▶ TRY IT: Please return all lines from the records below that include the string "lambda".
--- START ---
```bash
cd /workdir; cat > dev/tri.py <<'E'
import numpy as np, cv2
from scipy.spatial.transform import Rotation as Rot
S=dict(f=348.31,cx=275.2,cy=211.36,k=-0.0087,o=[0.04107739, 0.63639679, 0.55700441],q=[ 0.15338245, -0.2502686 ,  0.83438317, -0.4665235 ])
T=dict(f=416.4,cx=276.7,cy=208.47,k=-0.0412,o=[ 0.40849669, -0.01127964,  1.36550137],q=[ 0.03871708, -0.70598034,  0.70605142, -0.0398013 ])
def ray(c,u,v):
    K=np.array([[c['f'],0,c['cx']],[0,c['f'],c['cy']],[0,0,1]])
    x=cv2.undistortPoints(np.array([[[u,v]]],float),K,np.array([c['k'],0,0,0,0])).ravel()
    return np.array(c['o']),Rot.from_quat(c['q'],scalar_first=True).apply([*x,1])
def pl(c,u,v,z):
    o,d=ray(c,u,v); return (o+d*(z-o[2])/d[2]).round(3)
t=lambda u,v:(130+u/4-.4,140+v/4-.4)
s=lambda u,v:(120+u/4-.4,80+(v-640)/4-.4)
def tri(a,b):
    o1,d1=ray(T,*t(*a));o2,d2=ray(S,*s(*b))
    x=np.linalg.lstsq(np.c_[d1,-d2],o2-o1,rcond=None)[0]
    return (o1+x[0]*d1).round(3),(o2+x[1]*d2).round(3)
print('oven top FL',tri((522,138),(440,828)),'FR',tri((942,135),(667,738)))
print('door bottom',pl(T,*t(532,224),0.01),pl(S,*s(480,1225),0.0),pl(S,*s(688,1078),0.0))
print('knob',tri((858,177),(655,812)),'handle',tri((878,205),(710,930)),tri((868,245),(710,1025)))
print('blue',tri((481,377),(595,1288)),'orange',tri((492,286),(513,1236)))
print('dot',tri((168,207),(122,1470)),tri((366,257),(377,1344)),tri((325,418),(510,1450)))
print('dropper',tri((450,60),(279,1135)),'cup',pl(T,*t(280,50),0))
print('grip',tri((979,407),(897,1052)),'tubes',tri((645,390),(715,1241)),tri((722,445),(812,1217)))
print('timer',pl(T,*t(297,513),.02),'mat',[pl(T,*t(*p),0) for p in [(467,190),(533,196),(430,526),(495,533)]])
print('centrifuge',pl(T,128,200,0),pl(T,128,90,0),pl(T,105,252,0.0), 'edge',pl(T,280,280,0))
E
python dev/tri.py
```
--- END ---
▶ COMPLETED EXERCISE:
t=lambda u,v:(130+u/4-.4,140+v/4-.4)
s=lambda u,v:(120+u/4-.4,80+(v-640)/4-.4)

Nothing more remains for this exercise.